Supported Stores offer flexible options for data persistence and analysis. These include Hugging Face Datasets, DuckDB, Argilla, and OpenTelemetry. Each store provides different capabilities for viewing, querying, and annotating your AI interaction data.
Why Use Observers
Observers provides a crucial layer for understanding and improving your AI applications. By automatically tracking interactions, it helps in:
- Debugging and Performance Monitoring: Gain insights into how your LLMs are performing, identify errors, and monitor latency or token usage.

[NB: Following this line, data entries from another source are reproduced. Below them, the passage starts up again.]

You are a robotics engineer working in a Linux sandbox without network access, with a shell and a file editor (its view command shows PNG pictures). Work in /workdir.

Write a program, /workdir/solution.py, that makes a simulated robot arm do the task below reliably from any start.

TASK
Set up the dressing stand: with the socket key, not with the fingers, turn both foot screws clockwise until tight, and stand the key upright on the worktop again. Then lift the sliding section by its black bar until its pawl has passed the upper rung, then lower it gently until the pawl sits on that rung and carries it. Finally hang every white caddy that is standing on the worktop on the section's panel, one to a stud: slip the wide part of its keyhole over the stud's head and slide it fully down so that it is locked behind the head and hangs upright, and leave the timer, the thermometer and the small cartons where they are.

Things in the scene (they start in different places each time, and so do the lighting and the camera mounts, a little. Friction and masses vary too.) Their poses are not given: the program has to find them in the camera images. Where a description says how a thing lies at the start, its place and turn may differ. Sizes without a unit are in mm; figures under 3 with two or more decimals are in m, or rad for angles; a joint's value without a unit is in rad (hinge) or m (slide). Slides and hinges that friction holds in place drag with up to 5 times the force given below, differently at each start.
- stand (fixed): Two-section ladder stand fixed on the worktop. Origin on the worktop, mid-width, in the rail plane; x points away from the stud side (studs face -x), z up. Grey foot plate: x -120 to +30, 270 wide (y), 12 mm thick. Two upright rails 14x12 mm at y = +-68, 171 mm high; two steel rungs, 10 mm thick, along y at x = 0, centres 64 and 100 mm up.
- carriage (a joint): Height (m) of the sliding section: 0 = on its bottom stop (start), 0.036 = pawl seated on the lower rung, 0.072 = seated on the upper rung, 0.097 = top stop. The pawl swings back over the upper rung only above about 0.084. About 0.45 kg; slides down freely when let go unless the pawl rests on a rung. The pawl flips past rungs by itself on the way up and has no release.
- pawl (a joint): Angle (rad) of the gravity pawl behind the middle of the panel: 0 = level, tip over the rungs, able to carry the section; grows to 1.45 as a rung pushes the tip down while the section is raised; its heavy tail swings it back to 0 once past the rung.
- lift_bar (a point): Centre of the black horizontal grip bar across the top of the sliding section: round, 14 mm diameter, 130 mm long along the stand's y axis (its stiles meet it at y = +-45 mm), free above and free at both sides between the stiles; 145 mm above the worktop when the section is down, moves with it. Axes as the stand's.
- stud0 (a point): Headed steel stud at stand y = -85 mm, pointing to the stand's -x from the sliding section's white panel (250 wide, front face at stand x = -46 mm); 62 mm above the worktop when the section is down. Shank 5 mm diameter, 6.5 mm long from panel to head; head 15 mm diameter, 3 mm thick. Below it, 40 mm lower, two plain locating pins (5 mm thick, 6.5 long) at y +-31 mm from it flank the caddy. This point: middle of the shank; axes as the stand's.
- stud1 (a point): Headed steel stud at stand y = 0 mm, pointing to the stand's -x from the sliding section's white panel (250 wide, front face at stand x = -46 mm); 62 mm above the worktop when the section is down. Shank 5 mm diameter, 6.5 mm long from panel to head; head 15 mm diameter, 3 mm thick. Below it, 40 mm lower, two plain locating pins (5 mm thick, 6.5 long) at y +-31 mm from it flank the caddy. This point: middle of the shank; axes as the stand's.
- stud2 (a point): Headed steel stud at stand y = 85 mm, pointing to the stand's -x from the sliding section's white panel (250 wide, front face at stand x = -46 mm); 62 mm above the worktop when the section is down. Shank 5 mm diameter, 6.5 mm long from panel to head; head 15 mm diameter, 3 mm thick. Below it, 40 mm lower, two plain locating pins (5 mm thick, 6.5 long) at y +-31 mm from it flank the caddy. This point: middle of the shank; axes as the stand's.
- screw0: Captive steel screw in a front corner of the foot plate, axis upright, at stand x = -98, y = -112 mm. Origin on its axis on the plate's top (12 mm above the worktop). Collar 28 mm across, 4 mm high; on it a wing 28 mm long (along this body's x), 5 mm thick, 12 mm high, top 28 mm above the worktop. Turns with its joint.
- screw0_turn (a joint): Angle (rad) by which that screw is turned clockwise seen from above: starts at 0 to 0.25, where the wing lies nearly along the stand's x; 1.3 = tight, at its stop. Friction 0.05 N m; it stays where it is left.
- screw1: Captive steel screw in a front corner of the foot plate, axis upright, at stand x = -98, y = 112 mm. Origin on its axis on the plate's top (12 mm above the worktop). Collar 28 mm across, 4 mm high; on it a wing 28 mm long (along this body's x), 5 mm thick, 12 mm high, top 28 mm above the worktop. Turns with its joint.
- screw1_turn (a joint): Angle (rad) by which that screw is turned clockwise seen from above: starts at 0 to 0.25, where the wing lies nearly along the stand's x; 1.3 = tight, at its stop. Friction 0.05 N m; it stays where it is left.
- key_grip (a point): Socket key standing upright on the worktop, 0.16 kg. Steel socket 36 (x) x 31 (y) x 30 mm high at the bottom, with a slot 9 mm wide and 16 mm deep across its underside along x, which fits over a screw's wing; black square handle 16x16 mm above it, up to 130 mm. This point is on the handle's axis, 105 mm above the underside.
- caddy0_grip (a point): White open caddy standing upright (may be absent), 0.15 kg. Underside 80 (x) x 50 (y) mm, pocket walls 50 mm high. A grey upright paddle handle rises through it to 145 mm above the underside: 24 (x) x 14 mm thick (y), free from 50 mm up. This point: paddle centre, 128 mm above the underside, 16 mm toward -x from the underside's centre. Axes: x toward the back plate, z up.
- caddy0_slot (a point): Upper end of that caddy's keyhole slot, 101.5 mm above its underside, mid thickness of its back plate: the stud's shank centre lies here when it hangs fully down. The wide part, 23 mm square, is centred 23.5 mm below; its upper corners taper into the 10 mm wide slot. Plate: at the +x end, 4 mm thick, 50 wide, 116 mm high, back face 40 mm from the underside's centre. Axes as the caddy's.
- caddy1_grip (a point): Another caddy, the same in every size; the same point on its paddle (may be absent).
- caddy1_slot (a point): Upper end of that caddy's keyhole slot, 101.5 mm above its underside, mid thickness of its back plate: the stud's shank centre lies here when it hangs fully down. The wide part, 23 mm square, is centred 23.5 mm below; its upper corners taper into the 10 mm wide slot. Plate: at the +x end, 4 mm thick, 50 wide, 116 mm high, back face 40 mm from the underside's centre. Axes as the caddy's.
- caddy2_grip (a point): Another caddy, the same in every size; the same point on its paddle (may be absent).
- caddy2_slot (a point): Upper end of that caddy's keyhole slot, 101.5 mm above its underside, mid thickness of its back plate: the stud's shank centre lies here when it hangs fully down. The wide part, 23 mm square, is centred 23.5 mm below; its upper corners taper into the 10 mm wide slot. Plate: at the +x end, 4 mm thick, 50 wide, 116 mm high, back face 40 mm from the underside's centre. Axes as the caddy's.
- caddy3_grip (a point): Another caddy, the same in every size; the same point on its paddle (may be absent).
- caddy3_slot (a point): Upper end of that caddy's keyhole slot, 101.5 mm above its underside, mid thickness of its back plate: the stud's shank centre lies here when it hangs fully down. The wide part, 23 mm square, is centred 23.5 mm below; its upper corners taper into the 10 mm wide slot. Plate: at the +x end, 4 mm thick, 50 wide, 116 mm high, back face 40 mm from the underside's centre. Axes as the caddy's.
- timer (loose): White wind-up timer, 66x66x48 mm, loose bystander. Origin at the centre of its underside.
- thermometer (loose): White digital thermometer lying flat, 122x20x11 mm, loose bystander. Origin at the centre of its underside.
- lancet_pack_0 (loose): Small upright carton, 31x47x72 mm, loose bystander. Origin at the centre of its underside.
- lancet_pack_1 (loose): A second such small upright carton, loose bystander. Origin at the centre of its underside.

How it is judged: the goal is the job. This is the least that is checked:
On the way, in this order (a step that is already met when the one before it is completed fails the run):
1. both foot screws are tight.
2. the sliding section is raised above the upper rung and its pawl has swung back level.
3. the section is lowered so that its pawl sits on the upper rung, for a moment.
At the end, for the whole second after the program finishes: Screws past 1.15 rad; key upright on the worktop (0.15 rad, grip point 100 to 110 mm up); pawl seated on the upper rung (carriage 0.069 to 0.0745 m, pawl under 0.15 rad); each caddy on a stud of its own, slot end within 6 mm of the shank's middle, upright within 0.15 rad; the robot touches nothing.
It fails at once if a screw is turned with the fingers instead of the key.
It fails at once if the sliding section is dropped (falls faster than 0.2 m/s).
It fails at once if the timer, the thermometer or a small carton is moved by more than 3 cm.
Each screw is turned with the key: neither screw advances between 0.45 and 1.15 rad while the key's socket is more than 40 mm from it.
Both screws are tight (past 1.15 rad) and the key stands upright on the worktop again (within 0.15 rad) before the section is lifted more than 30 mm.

- Data Collection for Fine-tuning: Easily collect interaction data that can be used to fine-tune models or improve prompts.
- Compliance and Auditing: Maintain a clear record of AI model inputs and outputs for compliance or auditing purposes.
- Flexibility: Its modular design allows you to switch between different LLM providers and storage solutions without significant code changes.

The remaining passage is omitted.